A los microcircuitos fabricados en el Laboratorio se les dio una aplicación social inmediata en las primeras manos biónicas mexicanas, en los primeros estimuladores óseos mexicanos y en los primeros marcapasos mexicanos.

Alejandro Pedroza y su equipo desarrollaron los primeros microprocesadores en México, con los cuales fue construido el famoso Robot Pianista “Don Cuco el Guapo”, que en la década de los noventa visitó varias veces San Luis Potosí, ofreciendo conciertos en el Teatro de la Paz y en el teatro Carlos Amador, dentro de nuestros eventos de divulgación científica.

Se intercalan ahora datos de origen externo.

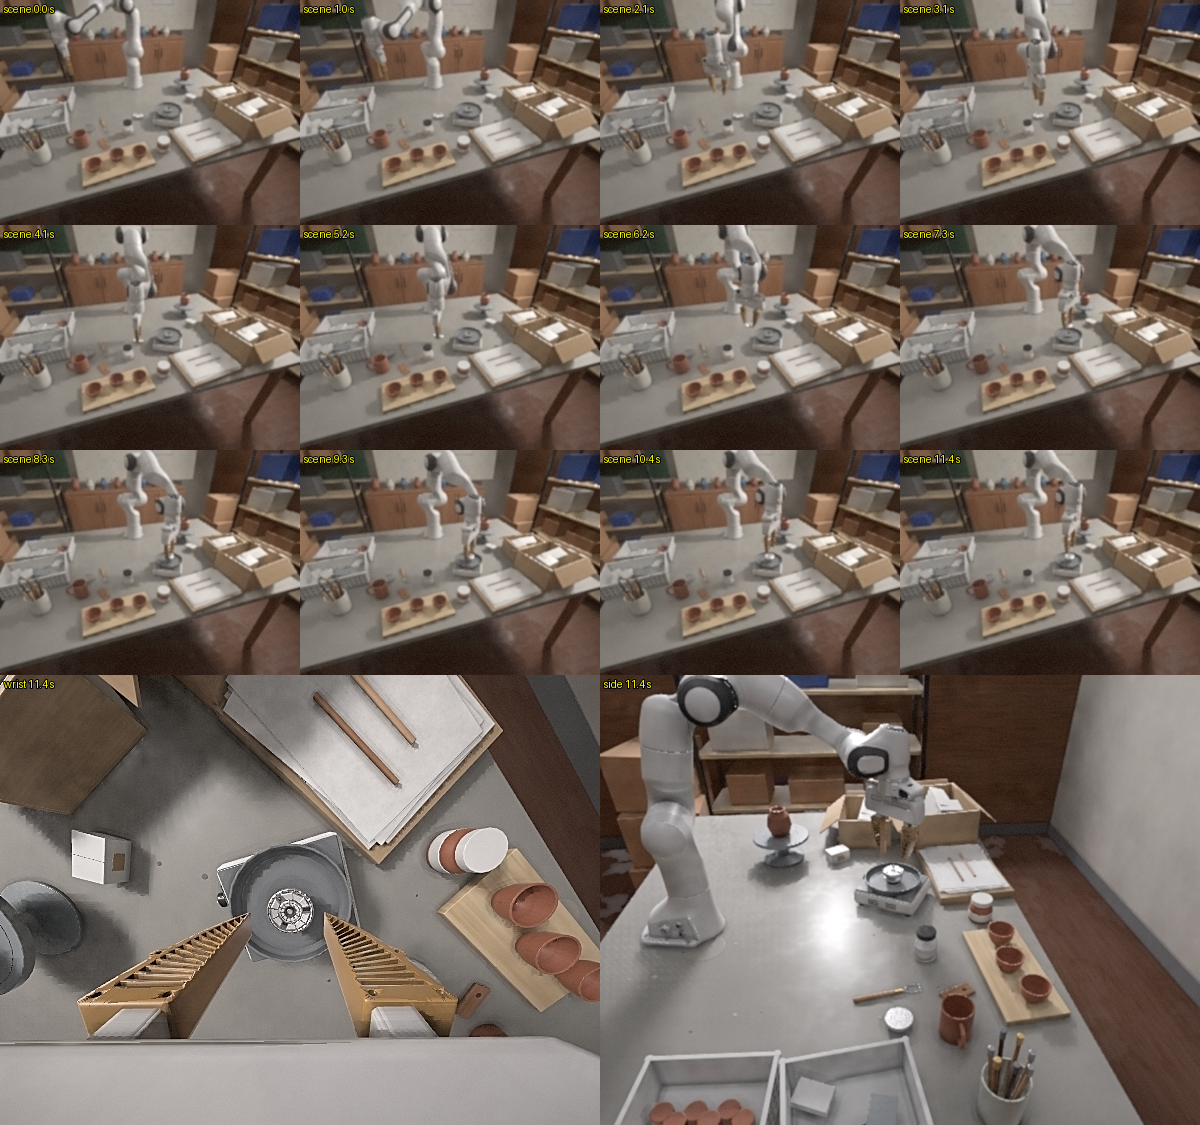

Fue director del programa de desarrollo del primer satélite experimental mexicano SATEX-I, donde participaron más de setenta investigadores de once instituciones de educación superior del país.

Alejandro ha recibido reconocimientos en su estado natal: Trayectoria de Éxito en el 2015 y Científicos Potosinos en 1994, en el marco del IV Congreso Nacional de Divulgación de la Ciencia que nos tocó organizar, aquí en San Luis Potosí.

Por toda esta labor en beneficio de la sociedad mexicana, por el camino de la ciencia y la tecnología, se le asignó su nombre al cohete Fénix que perturbara el apacible cielo del altiplano potosino hace siete meses.